In any event we spent a lot of time together the first few months, drinking coffee in my parlor and talking, like characters in an old soap opera; not the new kind, with all the sex. Frank is a soap opera man, with a regular, handsome, sober face, and a ponderous, stolid tolerance for voluble females. He is sexless, too, like soap opera men. (I am as unlike Abigail as possible, but my instincts have never been in doubt. I share, along with my imprudent sister, and all imprudent sisters, a bawd’s contempt for sexless men.) Needy females made him unctuous. “I know,” he would murmur, nodding. “I know.” Organ music up and out. I remember him as a handsome boy, self-assured, twinkling, clever in a modest way; always bound for Brown and Harvard Law. What I forgot, until he reminded me one evening, was that he was first-string quarterback for Frome High in 1953, their championship year.

I went to one game in my life, when I was twelve. The boys looked robotic and stupid with their padding and their helmets. And the cheerleaders…It seems now, though this can’t be true, that I pitied them even then. I remember how pretty they were, how professionally they filled the space in which they crouched and leaped. It seems to me now that they smiled like airline stewardesses, unexcited, in control; and that in their generous, graceful display of frost-reddened thighs and pure white underpants was an unflinching awareness that this, now, was the high point of their lives and beauty; that all that remained was decline, disappointment, a lifelong footing of the bill. They smiled like the retiring Miss America. They were icons, and in my memory they always knew it. Abigail was no icon; she envied and hated the cheerleaders for their beauty and popularity. But she was happier than they were even then, and her life has had no high point, nor required one, and the only reason she bothered to envy them was her own bottomless greed.

I assumed that Frank was acting out of loyalty to his head librarian. He said, one early evening, that the town owed something to Abigail, and I laughed and said I couldn’t imagine what. Until she married Conrad Lowe she had been an embarrassment and a nuisance, everywhere at once in her mailman’s uniform, an absurd and unflattering outfit that made her look even hippier than she was, with those trousers cut for men, stretched across her buttocks and thighs, the hip pockets gaping wide, and her mailman’s hat set way back on her head, held on with long pins, framing her round wicked face.

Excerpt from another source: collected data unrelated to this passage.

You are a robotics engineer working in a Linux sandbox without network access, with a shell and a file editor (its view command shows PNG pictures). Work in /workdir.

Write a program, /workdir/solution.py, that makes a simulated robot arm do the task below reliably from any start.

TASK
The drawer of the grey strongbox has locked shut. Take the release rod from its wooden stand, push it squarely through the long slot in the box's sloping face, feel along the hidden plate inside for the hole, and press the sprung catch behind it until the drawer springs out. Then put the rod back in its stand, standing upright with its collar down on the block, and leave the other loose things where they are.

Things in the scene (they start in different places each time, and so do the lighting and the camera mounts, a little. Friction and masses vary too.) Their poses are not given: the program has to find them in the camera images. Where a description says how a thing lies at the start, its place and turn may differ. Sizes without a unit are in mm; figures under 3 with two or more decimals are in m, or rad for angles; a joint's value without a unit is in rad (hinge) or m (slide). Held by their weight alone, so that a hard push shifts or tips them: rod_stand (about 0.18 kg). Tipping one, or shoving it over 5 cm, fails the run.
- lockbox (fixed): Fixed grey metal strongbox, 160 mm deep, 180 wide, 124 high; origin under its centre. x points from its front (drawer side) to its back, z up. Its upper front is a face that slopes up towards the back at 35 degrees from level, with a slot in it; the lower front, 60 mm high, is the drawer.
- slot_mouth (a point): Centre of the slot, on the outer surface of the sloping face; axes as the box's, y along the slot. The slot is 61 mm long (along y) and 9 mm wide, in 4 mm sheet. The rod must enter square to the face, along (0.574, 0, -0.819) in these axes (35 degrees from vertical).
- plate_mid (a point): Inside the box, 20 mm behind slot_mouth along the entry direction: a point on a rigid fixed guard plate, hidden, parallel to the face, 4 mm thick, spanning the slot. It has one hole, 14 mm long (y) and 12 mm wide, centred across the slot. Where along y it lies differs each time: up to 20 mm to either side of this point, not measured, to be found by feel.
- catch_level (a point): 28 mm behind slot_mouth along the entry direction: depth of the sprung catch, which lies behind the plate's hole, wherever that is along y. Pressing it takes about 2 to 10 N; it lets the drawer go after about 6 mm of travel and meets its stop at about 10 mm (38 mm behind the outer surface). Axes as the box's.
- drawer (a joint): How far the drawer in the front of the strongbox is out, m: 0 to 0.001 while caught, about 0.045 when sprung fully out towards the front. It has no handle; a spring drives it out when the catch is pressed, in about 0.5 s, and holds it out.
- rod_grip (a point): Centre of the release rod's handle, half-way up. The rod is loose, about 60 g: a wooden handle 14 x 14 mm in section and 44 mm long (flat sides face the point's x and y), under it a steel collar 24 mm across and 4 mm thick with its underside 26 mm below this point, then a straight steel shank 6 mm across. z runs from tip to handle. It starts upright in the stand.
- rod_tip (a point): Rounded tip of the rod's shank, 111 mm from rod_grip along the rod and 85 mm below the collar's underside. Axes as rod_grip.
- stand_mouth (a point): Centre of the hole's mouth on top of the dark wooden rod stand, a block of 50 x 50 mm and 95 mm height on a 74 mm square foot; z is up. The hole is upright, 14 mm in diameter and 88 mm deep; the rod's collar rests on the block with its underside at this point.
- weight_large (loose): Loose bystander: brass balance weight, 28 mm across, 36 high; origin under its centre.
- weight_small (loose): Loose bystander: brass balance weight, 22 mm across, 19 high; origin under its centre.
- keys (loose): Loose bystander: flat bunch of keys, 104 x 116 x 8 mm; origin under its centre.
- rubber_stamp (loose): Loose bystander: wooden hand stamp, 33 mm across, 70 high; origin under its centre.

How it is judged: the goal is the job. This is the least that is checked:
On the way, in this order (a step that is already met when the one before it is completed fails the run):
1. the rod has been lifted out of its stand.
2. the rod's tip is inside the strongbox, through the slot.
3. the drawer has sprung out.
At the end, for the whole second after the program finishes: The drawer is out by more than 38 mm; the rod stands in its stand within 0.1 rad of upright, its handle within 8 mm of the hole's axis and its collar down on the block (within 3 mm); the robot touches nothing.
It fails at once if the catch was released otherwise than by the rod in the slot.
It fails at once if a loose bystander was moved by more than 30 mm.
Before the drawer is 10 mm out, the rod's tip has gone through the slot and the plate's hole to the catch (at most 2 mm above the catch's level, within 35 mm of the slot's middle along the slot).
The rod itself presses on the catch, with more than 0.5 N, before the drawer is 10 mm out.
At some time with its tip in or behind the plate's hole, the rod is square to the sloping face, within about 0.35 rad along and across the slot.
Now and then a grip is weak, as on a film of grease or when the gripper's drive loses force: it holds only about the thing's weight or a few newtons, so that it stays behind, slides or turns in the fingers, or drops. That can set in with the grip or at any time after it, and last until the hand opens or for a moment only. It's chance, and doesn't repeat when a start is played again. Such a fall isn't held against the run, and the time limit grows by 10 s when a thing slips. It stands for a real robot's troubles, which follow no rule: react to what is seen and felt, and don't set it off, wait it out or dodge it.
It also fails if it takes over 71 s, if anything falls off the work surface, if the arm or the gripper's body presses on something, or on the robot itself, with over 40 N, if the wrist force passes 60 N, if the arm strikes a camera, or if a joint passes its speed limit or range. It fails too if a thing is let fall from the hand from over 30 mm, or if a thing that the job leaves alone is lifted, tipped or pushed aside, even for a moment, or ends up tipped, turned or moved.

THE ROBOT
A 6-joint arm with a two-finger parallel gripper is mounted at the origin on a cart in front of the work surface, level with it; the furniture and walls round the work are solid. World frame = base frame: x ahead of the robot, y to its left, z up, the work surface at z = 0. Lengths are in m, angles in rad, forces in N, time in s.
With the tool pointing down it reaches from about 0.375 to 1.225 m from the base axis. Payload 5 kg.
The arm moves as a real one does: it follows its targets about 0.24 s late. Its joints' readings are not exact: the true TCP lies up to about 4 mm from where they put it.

And like Cain’s postman she was Fate itself, and when she rang the bell on Saturday the husbands came to the door, and sometimes their wives were out at Food Land, and once in a while, according to Abigail, they were just down the hall in the kitchen, scrubbing the linoleum. She poisoned half the marriages in her territory (and she covered a lot of ground) and a good many outside it, where she was only legend.

I said that if the town owed something to her, it was tar and feathers and a one-way ticket to Worcester. Frank failed to nod and murmur “I know,” but stared into his cold beige coffee and blushed. “I knew her when she was just a kid,” he finally said.